Tübingen | 27. Juni 2010 | 11 Uhr
ÜBERSETZERMATINEE
Mit Christel Hildebrandt (Hamburg), Gabriele Leupold (Berlin), Katharina Wolf-Grießhaber (Münster)
Moderation: Dagmar Leupold (Universität Tübingen, Studio Literatur und Theater)
Ort: Hölderlinturm
Bursagasse 6
72070 Tübingen
(07071) 22040
Eintritt frei
Christel Hildebrandt ist literarische Übersetzerin aus den skandinavischen Sprachen und stellt in der Matinee den norwegischen Autor Lars Saabye Christensen vor.
Gabriele Leupold übersetzt aus dem Russischen und Polnischen und war im Herbst 2009 Translator in Residence an der Universität Tübingen. In der Matinee liest sie aus ihren Übersetzungen von Warlam Schalamow.
Katharina Wolf-Grießhaber übersetzt aus dem Bosnischen, Serbischen und Kroatischen und präsentiert ihre Übersetzung des Werkes "Enzyklopädie der Toten" von Danilo Kiš. Katharina Wolf-Grießhaber ist derzeit Translator in Residence am Slavischen Seminar.
Gefördert durch die Robert Bosch Stiftung
Mehr zu den Akteuren und ihren Projekten:
Christel Hildebrandt (geb. 1952) studierte Germanistik und Soziologie und promovierte in deutscher Literaturwissenschaft. Sie übersetzt aus dem Norwegischen, Schwedischen und Dänischen und hat u. a. Autoren wie Gerd Brantenberg, Lars Saabye Christensen und Torill Thorstad Hanger auf Deutsch vorgelegt. Im Sommersemester 2010 hält sie an der Universität Tübingen mit Studierenden der Skandinavistik aus Tübingen, Freiburg, Zürich, Greifswald und Leipzig einen Workshop zum Thema "Literarisches Übersetzen aus dem Norwegischen - Björn Ingvaldsen" ab. In der Matinee wird sie aus Christensens Roman "Der Halbbruder" (Goldmann 2003, btb 2005) lesen.
Gabriele Leupold (geb. 1954) ist studierte Russistin und Germanistin. Nach einem Forschungsaufenthalt an der Lomonosov-Universität in Moskau und einem Lehrauftrag für Deutsch als Fremdsprache an der Fukui-Universität in Japan hat sie vor allem als literarische Übersetzerin aus dem Russischen gearbeitet (u. a. Andrej Belyj, Vladimir Sorokin, Warlam Schalamow), seit Anfang der 90er Jahre veranstaltete sie zahlreiche Workshops für Übersetzer und Studierende. Daneben ist sie auch als Moderatorin, Autorin und Herausgeberin tätig. 2002 erhielt sie für ihre Neuübersetzung von Belyjs "Petersburg" den Celan-Preis. Sie ist Koautorin der Video-Dokumentation "Spurwechsel. Ein Film vom Übersetzen" (2003) und Mitherausgeberin des Bandes "In Ketten tanzen. Übersetzen als reproduktive Kunst" (Wallstein 2008). Im Wintersemester 2009 war sie Translator in Residence am Slavischen Seminar der Universität Tübingen und arbeitete mit den Studierenden an literarischen Übersetzungen. In der Matinee wird sie aus Texten Warlam Schalamows lesen, von dem im Berliner Verlag Matthes&Seitz seit 2007 mehrere Bände der Werkausgabe in Gabriele Leupolds Übersetzung erschienen sind.

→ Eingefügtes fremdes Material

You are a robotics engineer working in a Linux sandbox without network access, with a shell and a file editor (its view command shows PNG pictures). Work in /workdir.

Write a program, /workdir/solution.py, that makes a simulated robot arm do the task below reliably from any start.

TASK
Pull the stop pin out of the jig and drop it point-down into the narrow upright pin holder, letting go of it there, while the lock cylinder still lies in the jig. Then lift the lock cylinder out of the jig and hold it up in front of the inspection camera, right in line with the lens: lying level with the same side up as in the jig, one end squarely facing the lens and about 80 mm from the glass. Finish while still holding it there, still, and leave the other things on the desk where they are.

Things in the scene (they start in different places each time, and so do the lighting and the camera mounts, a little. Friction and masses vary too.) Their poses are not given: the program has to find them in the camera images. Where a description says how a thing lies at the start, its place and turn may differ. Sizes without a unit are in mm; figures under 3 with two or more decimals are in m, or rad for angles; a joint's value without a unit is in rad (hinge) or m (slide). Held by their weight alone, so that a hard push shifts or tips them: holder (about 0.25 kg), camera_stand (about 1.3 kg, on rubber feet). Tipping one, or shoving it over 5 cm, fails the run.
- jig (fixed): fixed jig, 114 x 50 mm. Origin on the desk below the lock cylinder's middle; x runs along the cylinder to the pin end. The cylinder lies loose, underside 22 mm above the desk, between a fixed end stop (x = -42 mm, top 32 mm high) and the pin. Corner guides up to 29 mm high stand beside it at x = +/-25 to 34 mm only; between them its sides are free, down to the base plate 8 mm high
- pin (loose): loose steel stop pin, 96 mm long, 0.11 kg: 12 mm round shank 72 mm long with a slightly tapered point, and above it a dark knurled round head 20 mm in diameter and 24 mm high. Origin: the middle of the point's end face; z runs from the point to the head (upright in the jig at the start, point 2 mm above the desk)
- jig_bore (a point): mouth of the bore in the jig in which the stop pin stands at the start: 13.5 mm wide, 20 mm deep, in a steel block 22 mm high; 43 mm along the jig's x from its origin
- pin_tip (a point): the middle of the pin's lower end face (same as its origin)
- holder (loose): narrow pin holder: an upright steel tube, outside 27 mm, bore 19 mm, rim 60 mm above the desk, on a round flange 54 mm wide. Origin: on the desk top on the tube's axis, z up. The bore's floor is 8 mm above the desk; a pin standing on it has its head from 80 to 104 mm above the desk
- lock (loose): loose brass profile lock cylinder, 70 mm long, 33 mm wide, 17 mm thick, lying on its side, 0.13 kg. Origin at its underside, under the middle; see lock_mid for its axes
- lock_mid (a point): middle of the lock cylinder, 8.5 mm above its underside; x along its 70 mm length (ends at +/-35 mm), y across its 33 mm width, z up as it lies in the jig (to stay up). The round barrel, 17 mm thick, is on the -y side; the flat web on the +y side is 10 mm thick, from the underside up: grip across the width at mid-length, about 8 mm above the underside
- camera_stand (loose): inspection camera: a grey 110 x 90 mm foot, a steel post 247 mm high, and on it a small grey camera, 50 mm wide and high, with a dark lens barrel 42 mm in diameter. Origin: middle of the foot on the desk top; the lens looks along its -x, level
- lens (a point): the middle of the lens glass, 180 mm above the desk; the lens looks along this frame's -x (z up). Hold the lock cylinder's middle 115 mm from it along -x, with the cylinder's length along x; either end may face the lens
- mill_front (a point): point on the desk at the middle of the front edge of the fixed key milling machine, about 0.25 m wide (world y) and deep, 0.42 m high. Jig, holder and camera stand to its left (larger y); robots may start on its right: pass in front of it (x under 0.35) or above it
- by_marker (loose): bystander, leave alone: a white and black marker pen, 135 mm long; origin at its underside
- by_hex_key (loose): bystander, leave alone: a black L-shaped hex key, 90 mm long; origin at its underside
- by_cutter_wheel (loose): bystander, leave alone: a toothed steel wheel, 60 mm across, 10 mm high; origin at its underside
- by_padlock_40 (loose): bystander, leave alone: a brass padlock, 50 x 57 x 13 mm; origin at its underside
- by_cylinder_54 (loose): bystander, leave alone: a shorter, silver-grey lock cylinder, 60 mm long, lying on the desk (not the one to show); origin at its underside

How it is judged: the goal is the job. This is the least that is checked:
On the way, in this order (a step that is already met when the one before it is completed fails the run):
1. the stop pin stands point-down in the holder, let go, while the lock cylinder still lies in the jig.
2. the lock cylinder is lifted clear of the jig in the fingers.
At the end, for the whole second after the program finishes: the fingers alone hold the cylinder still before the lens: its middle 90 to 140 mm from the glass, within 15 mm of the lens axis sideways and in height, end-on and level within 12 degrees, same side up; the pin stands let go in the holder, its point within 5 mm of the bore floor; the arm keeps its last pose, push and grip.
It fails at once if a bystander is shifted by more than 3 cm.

Katharina Wolf-Grießhaber (geb. 1955) studierte Slavistik und Osteuropäischen Geschichte in Heidelberg und Bochum, promovierte danach in Bielefeld. Sie hat Publikationen zu Danilo Kiš, Ivo Andrić, Bora Ćosić und Vladimir Nabokov vorgelegt. Zu den von ihr übersetzten Autoren gehören Slavenka Drakulić, Danilo Kiš, Bora Ćosić und Dževad Karahasan. Sie lebt und arbeitet als freie Übersetzerin in Münster. Im Sommersemester 2010 ist sie Translator in Residence am Slavischen Seminar der Universität Tübingen und hält Lehrveranstaltungen zum literarischen Übersetzen ab. In der Matinee liest sie aus der noch unveröffentlichten Übersetzung von Danilo Kiš, "Enzyklopädie der Toten".